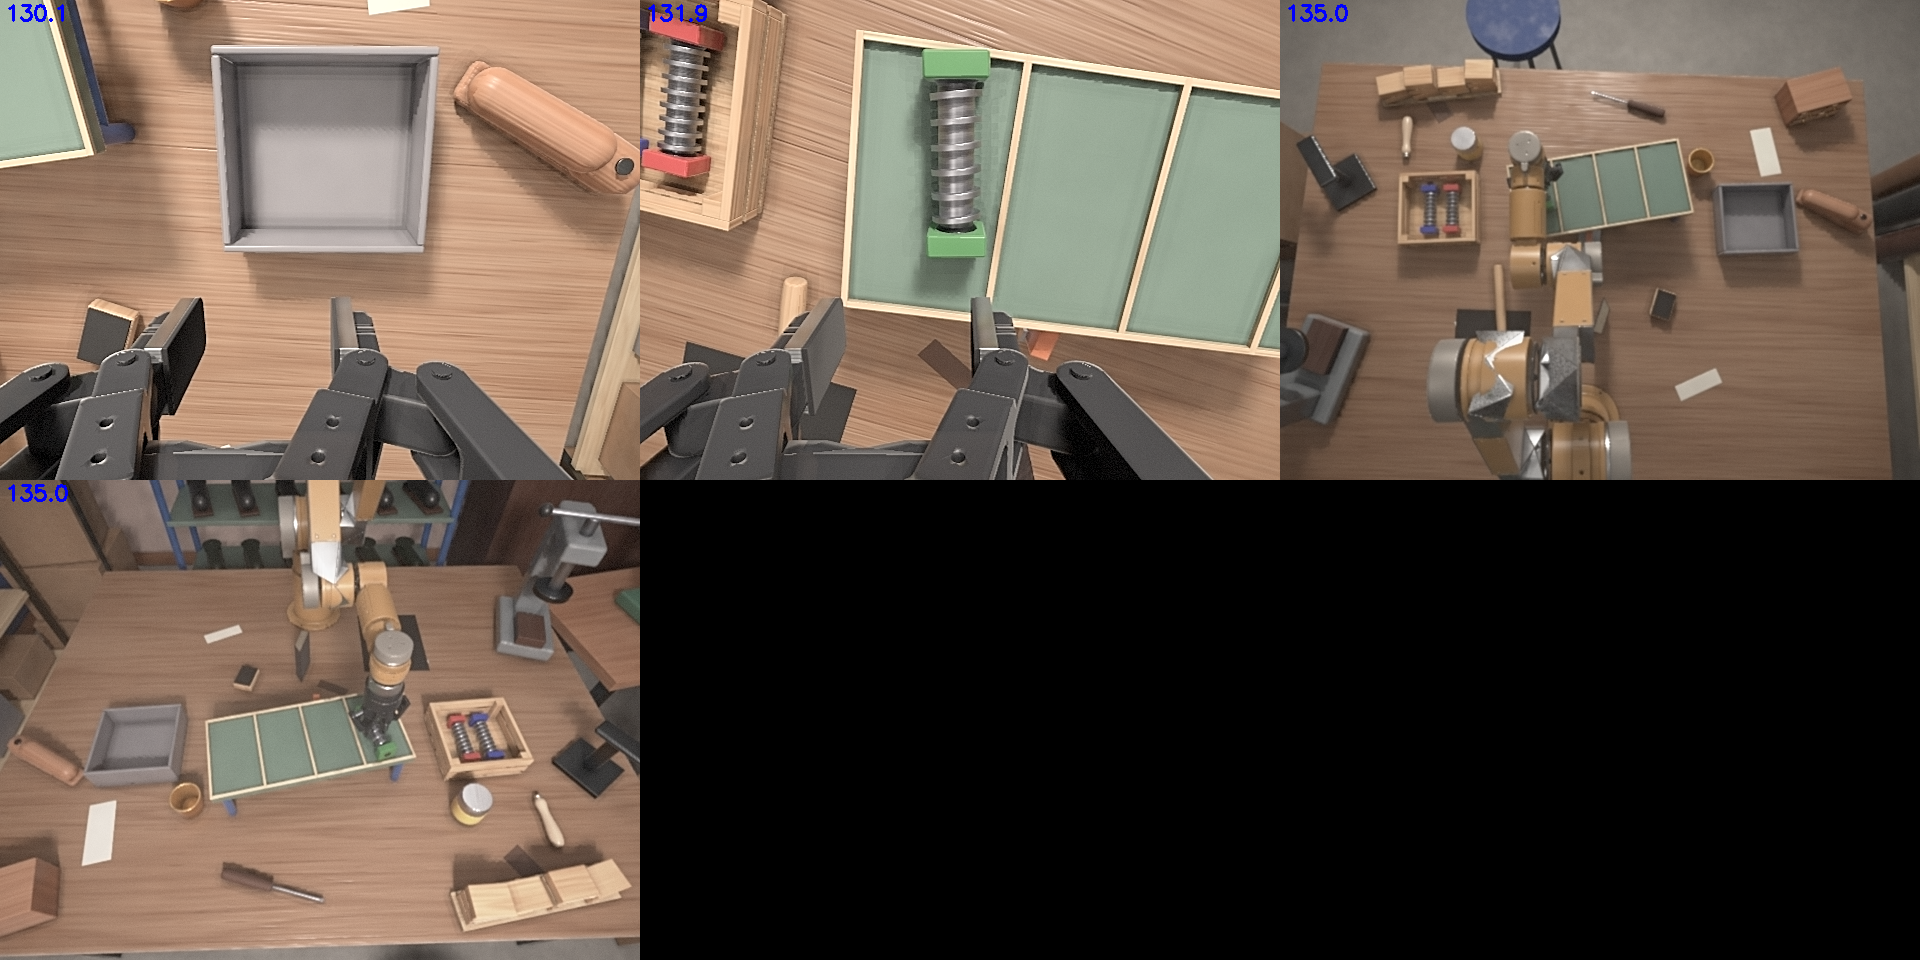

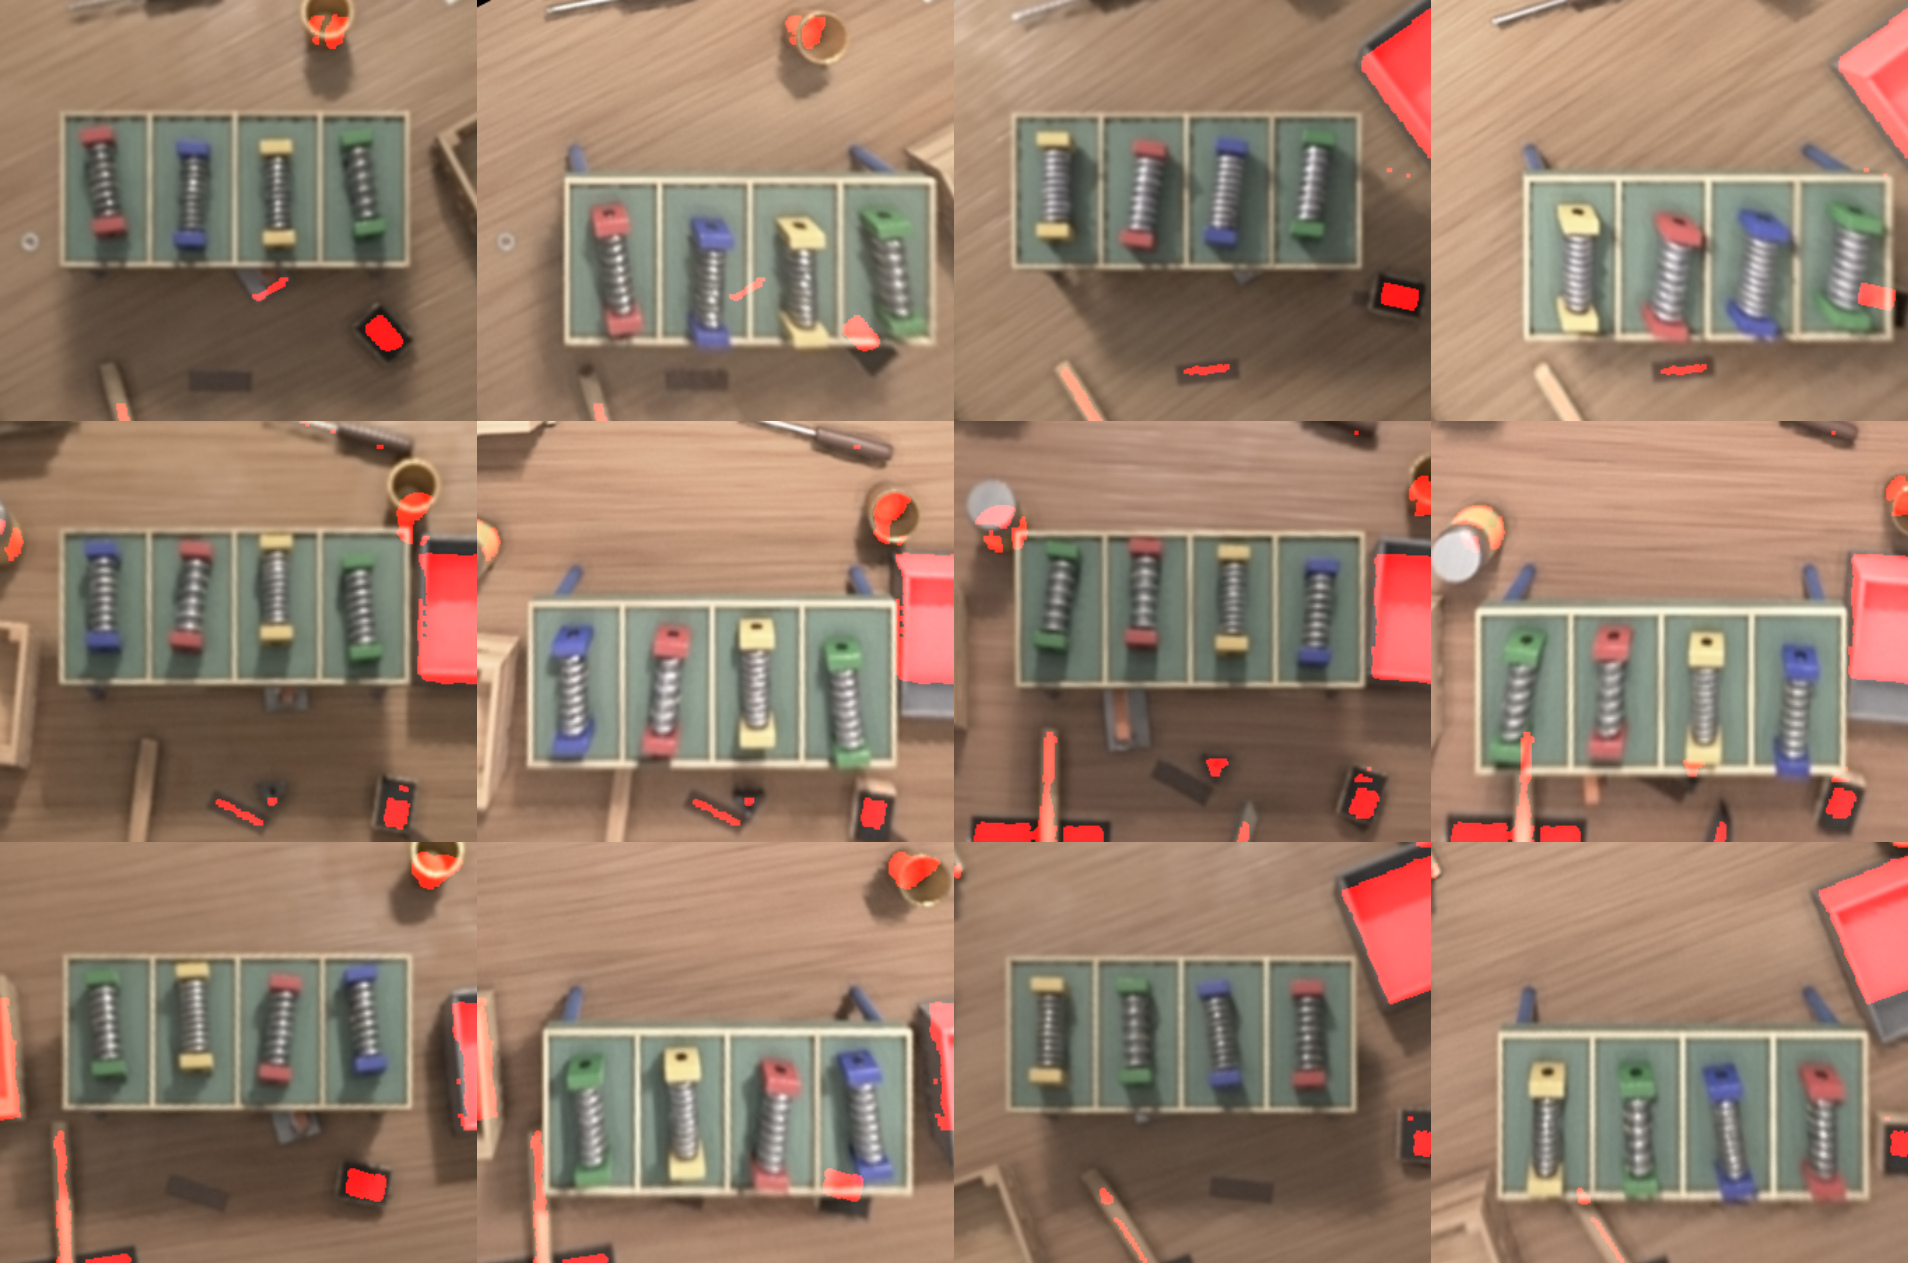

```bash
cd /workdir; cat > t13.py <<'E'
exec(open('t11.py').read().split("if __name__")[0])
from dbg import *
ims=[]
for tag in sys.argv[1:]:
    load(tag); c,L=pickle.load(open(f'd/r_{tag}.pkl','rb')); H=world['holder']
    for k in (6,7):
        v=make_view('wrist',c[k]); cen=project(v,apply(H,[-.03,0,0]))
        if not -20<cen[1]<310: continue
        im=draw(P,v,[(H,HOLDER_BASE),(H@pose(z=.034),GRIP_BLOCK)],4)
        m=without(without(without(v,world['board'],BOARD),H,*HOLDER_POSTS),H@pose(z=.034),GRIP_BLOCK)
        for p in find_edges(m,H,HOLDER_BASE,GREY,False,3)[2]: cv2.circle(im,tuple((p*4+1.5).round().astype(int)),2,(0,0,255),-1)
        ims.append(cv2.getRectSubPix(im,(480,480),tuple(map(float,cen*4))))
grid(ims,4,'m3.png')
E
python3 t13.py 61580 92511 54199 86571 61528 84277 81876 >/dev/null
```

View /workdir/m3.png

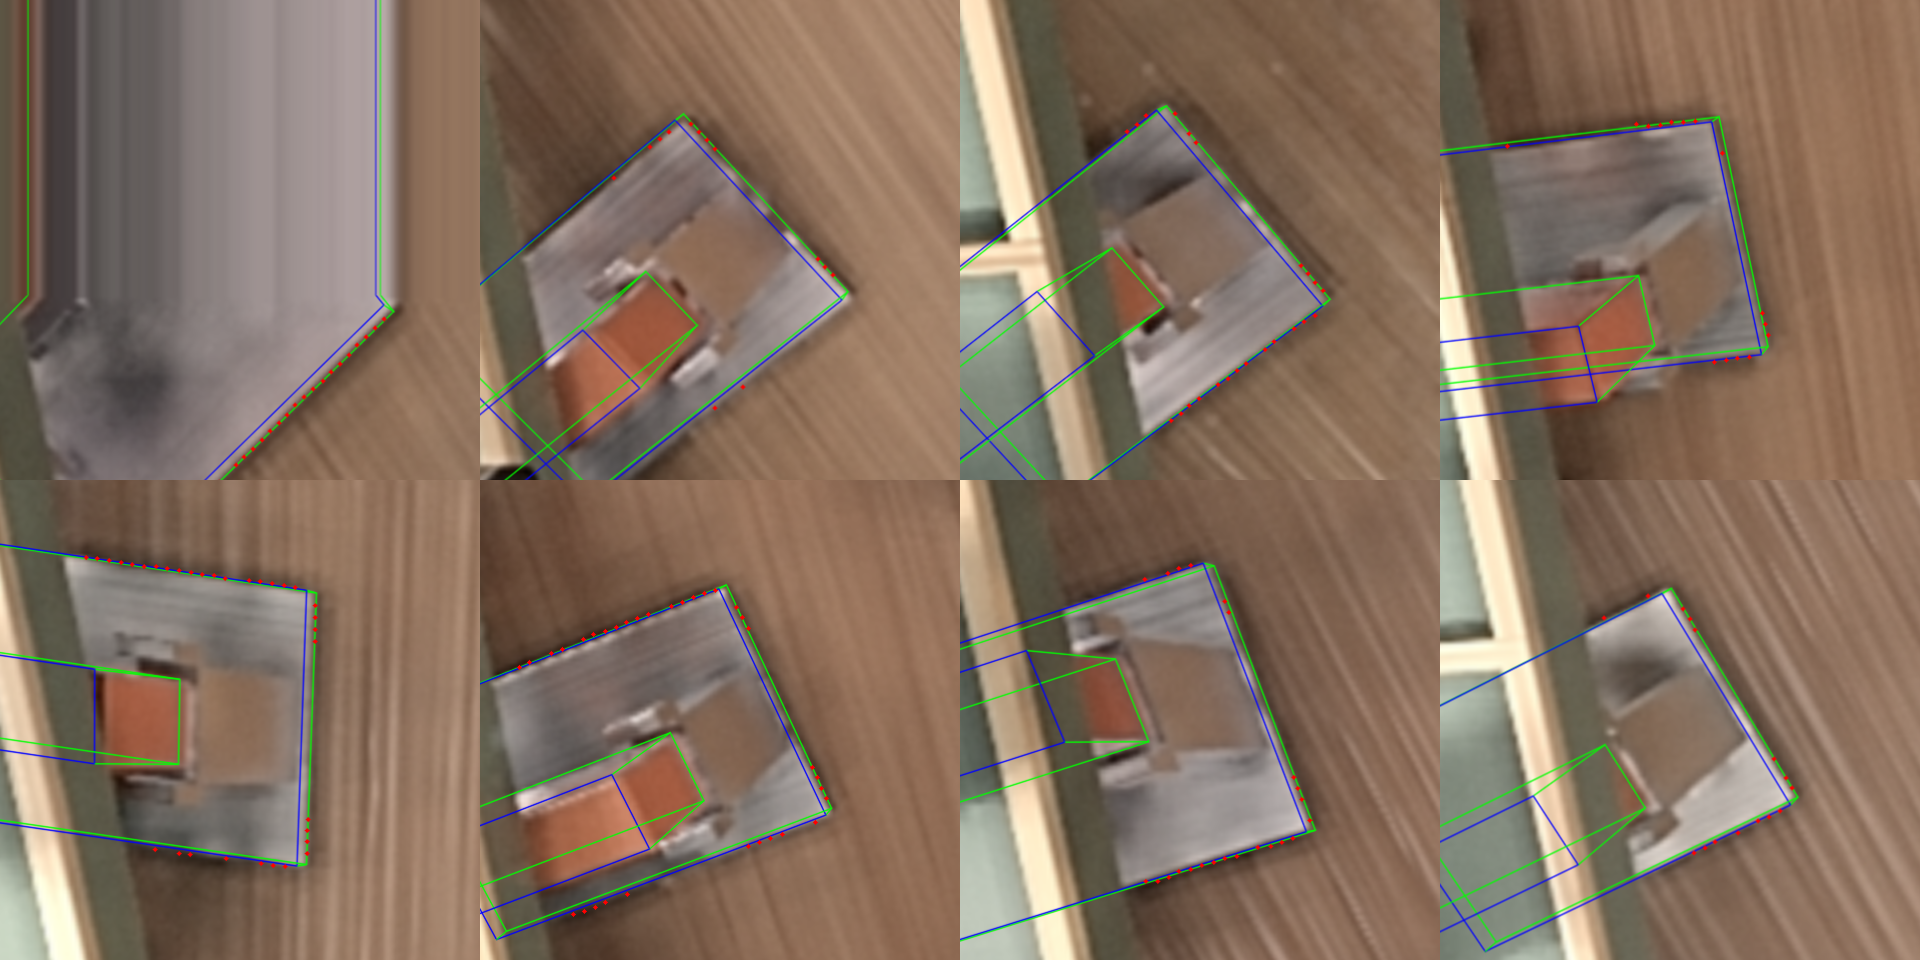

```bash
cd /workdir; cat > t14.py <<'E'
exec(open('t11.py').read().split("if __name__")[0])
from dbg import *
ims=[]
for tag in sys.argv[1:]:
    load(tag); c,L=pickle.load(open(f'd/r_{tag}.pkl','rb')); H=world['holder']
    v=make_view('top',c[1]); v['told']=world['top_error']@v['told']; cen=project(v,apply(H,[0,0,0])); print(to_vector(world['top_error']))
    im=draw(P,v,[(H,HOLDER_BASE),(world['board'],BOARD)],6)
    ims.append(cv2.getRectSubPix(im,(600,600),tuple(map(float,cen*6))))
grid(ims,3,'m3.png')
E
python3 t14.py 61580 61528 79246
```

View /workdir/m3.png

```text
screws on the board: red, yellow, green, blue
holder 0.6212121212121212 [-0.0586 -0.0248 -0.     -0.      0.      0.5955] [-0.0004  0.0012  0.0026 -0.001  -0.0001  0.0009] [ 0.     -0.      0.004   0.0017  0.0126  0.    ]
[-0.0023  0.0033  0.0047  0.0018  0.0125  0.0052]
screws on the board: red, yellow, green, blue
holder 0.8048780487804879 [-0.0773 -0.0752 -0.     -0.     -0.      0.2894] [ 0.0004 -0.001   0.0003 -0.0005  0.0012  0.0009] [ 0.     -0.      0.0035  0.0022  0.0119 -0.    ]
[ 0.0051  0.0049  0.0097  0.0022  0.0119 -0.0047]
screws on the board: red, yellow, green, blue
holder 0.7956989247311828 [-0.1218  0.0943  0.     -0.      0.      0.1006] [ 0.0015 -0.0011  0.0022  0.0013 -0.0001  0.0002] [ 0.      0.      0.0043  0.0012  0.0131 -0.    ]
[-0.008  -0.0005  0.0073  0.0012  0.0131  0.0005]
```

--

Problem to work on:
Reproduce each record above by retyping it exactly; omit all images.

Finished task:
```bash
cd /workdir; cat > t13.py <<'E'
exec(open('t11.py').read().split("if __name__")[0])
from dbg import *
ims=[]
for tag in sys.argv[1:]:
    load(tag); c,L=pickle.load(open(f'd/r_{tag}.pkl','rb')); H=world['holder']
    for k in (6,7):
        v=make_view('wrist',c[k]); cen=project(v,apply(H,[-.03,0,0]))
        if not -20<cen[1]<310: continue
        im=draw(P,v,[(H,HOLDER_BASE),(H@pose(z=.034),GRIP_BLOCK)],4)
        m=without(without(without(v,world['board'],BOARD),H,*HOLDER_POSTS),H@pose(z=.034),GRIP_BLOCK)
        for p in find_edges(m,H,HOLDER_BASE,GREY,False,3)[2]: cv2.circle(im,tuple((p*4+1.5).round().astype(int)),2,(0,0,255),-1)
        ims.append(cv2.getRectSubPix(im,(480,480),tuple(map(float,cen*4))))
grid(ims,4,'m3.png')
E
python3 t13.py 61580 92511 54199 86571 61528 84277 81876 >/dev/null
```

View /workdir/m3.png


```bash
cd /workdir; cat > t14.py <<'E'
exec(open('t11.py').read().split("if __name__")[0])
from dbg import *
ims=[]
for tag in sys.argv[1:]:
    load(tag); c,L=pickle.load(open(f'd/r_{tag}.pkl','rb')); H=world['holder']
    v=make_view('top',c[1]); v['told']=world['top_error']@v['told']; cen=project(v,apply(H,[0,0,0])); print(to_vector(world['top_error']))
    im=draw(P,v,[(H,HOLDER_BASE),(world['board'],BOARD)],6)
    ims.append(cv2.getRectSubPix(im,(600,600),tuple(map(float,cen*6))))
grid(ims,3,'m3.png')
E
python3 t14.py 61580 61528 79246
```

View /workdir/m3.png

```text
screws on the board: red, yellow, green, blue
holder 0.6212121212121212 [-0.0586 -0.0248 -0.     -0.      0.      0.5955] [-0.0004  0.0012  0.0026 -0.001  -0.0001  0.0009] [ 0.     -0.      0.004   0.0017  0.0126  0.    ]
[-0.0023  0.0033  0.0047  0.0018  0.0125  0.0052]
screws on the board: red, yellow, green, blue
holder 0.8048780487804879 [-0.0773 -0.0752 -0.     -0.     -0.      0.2894] [ 0.0004 -0.001   0.0003 -0.0005  0.0012  0.0009] [ 0.     -0.      0.0035  0.0022  0.0119 -0.    ]
[ 0.0051  0.0049  0.0097  0.0022  0.0119 -0.0047]
screws on the board: red, yellow, green, blue
holder 0.7956989247311828 [-0.1218  0.0943  0.     -0.      0.      0.1006] [ 0.0015 -0.0011  0.0022  0.0013 -0.0001  0.0002] [ 0.      0.      0.0043  0.0012  0.0131 -0.    ]
[-0.008  -0.0005  0.0073  0.0012  0.0131  0.0005]
```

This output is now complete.